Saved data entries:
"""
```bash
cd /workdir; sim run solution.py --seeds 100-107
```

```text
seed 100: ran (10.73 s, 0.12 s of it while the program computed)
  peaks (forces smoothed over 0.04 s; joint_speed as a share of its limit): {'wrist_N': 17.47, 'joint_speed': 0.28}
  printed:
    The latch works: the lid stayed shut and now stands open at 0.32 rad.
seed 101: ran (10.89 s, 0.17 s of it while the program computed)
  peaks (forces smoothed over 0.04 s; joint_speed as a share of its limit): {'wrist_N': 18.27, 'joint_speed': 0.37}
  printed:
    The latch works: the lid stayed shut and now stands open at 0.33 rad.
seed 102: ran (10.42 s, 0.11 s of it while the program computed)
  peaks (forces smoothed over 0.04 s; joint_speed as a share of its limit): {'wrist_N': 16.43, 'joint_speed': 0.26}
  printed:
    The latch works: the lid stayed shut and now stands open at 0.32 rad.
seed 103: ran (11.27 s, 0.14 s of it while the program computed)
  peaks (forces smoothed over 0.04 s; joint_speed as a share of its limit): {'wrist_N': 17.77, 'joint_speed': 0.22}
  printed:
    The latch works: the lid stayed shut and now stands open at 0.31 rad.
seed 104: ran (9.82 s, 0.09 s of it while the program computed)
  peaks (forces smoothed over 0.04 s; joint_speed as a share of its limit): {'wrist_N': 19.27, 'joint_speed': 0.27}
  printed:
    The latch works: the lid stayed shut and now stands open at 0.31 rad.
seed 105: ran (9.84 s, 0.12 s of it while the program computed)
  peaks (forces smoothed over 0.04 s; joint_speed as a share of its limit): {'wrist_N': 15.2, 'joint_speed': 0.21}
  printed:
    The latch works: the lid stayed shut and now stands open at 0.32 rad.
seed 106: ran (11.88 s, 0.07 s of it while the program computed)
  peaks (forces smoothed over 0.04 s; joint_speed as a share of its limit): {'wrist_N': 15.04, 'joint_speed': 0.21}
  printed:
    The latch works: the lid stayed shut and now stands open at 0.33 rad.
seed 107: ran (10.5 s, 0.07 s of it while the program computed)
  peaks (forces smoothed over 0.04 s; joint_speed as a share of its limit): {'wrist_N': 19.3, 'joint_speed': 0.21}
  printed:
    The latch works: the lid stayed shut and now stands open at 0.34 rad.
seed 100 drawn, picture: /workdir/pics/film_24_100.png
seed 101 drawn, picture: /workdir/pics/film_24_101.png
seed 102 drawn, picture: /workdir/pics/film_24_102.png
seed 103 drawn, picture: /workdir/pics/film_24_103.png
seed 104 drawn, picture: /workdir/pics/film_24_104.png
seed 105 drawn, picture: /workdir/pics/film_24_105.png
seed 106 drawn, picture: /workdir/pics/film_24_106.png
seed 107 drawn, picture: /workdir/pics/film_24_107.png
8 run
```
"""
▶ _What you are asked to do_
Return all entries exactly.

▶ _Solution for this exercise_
```bash
cd /workdir; sim run solution.py --seeds 100-107
```

```text
seed 100: ran (10.73 s, 0.12 s of it while the program computed)
  peaks (forces smoothed over 0.04 s; joint_speed as a share of its limit): {'wrist_N': 17.47, 'joint_speed': 0.28}
  printed:
    The latch works: the lid stayed shut and now stands open at 0.32 rad.
seed 101: ran (10.89 s, 0.17 s of it while the program computed)
  peaks (forces smoothed over 0.04 s; joint_speed as a share of its limit): {'wrist_N': 18.27, 'joint_speed': 0.37}
  printed:
    The latch works: the lid stayed shut and now stands open at 0.33 rad.
seed 102: ran (10.42 s, 0.11 s of it while the program computed)
  peaks (forces smoothed over 0.04 s; joint_speed as a share of its limit): {'wrist_N': 16.43, 'joint_speed': 0.26}
  printed:
    The latch works: the lid stayed shut and now stands open at 0.32 rad.
seed 103: ran (11.27 s, 0.14 s of it while the program computed)
  peaks (forces smoothed over 0.04 s; joint_speed as a share of its limit): {'wrist_N': 17.77, 'joint_speed': 0.22}
  printed:
    The latch works: the lid stayed shut and now stands open at 0.31 rad.
seed 104: ran (9.82 s, 0.09 s of it while the program computed)
  peaks (forces smoothed over 0.04 s; joint_speed as a share of its limit): {'wrist_N': 19.27, 'joint_speed': 0.27}
  printed:
    The latch works: the lid stayed shut and now stands open at 0.31 rad.
seed 105: ran (9.84 s, 0.12 s of it while the program computed)
  peaks (forces smoothed over 0.04 s; joint_speed as a share of its limit): {'wrist_N': 15.2, 'joint_speed': 0.21}
  printed:
    The latch works: the lid stayed shut and now stands open at 0.32 rad.
seed 106: ran (11.88 s, 0.07 s of it while the program computed)
  peaks (forces smoothed over 0.04 s; joint_speed as a share of its limit): {'wrist_N': 15.04, 'joint_speed': 0.21}
  printed:
    The latch works: the lid stayed shut and now stands open at 0.33 rad.
seed 107: ran (10.5 s, 0.07 s of it while the program computed)
  peaks (forces smoothed over 0.04 s; joint_speed as a share of its limit): {'wrist_N': 19.3, 'joint_speed': 0.21}
  printed:
    The latch works: the lid stayed shut and now stands open at 0.34 rad.
seed 100 drawn, picture: /workdir/pics/film_24_100.png
seed 101 drawn, picture: /workdir/pics/film_24_101.png
seed 102 drawn, picture: /workdir/pics/film_24_102.png
seed 103 drawn, picture: /workdir/pics/film_24_103.png
seed 104 drawn, picture: /workdir/pics/film_24_104.png
seed 105 drawn, picture: /workdir/pics/film_24_105.png
seed 106 drawn, picture: /workdir/pics/film_24_106.png
seed 107 drawn, picture: /workdir/pics/film_24_107.png
8 run
```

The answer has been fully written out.